The perception that the Cardinals are bullying the young player under the pretense of organizational policy masks the reality that every team tries to manipulate their finances and the salaries of young players as much as possible. Some are more ruthless about it than others as the Cubs were with Bryant. With the CBA in flux, teams are also in a rush to sign their young players to long-term contract extensions before they need to. The Chicago White Sox have been aggressive toward this end with Yoan Moncada, Eloy Jimenez and Luis Robert. The Atlanta Braves signed Ozzie Albies to a 7-year, $35 million that was decried for how much he supposedly shortchanged himself.

Are there solutions to this problem? It is impossible to tell a team that it cannot demote a player when it has a right to do so. The club does not need a reason to do it. Still, baseball has always been a sport where statistics are used to judge players. They are a fundamental way in which players are paid, especially in the arbitration process and, increasingly, during free agency. Since this is the case, perhaps a statistical formula could be used to determine a player’s rights to earlier arbitration and free agency.

Flaherty, for example, could parlay his 2019 season into having an automatic statistical kicker (formula to be determined by people who create such things) that will shave a commensurate number of years off his team control because of that performance.

What are teams going to do? Tell the player to play worse? Send him down because he’s been too good at the highest level in the game?

Teams are not reluctant to use statistics of all kinds to determine how a player should be valued, so why shouldn’t the player benefit from those metrics to get closer to big money by playing well long before he would otherwise capitalize on it to the maximum?

This is just one example that would likely be more agreeable to the owners than simply giving the players arbitration earlier than they get it now while doing nothing other than accruing the necessary service time independent of how he plays.

Player anger at this treatment is cosmetic and a means to an end. They know what the owners are doing and can do nothing about it but hope for a better agreement once the new CBA is completed. That agreement will undoubtedly focus on service time calculation and manipulation, arbitration-eligibility and how long before players can become free agents.

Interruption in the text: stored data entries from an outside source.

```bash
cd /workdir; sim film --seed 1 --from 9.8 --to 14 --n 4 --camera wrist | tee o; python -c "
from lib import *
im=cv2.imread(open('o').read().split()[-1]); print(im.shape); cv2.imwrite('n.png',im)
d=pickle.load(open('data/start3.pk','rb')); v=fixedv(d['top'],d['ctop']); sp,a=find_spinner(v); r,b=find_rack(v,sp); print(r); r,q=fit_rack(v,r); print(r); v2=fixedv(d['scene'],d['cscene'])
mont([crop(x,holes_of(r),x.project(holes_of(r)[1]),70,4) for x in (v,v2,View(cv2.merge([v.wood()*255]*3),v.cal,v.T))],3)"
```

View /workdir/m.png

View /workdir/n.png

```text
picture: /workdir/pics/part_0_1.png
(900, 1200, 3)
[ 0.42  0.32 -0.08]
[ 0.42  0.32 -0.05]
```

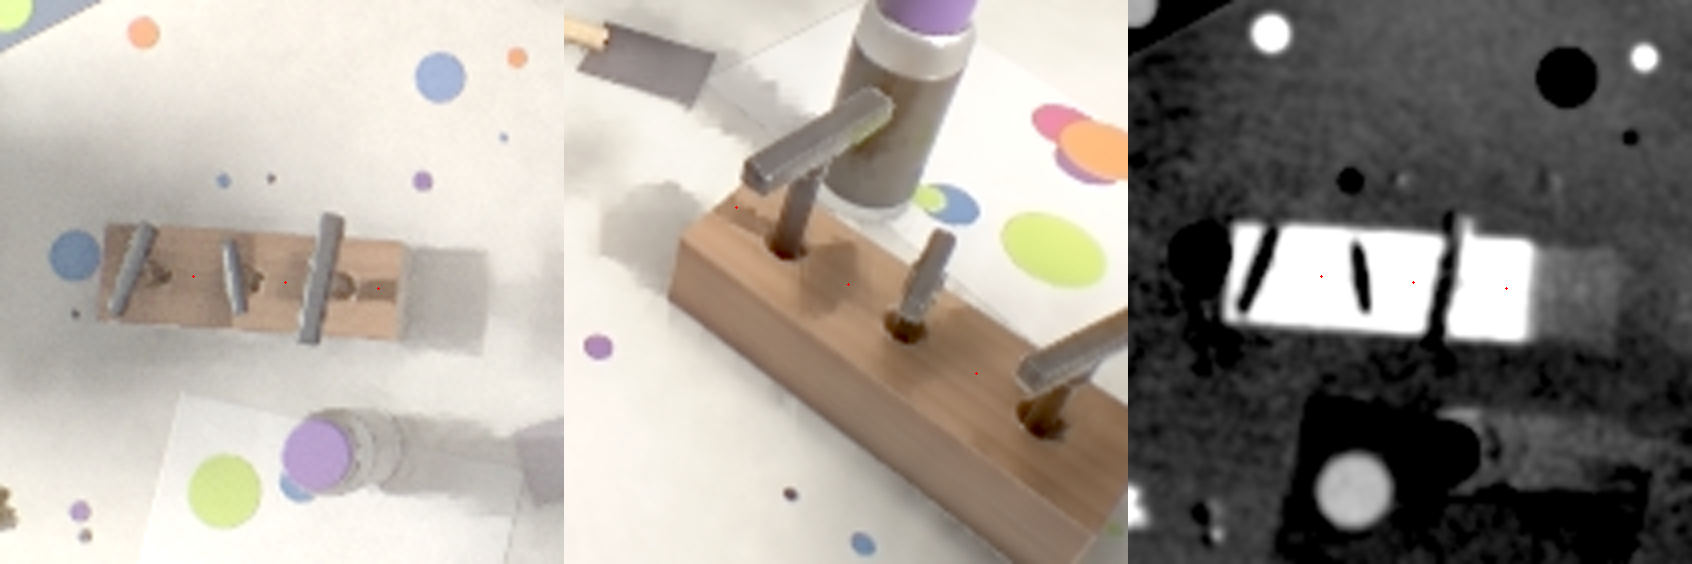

A sticking point is how younger players are at teams’ mercy in their formative years in the majors. Under the current system, the teams can look at the players, shrug, and ask, “What are you gonna do about it?” The answer is nothing…until the next CBA negotiation, when they have the chance to do something to address these issues and close loopholes they left open wide enough for several armored cars, loaded with cash.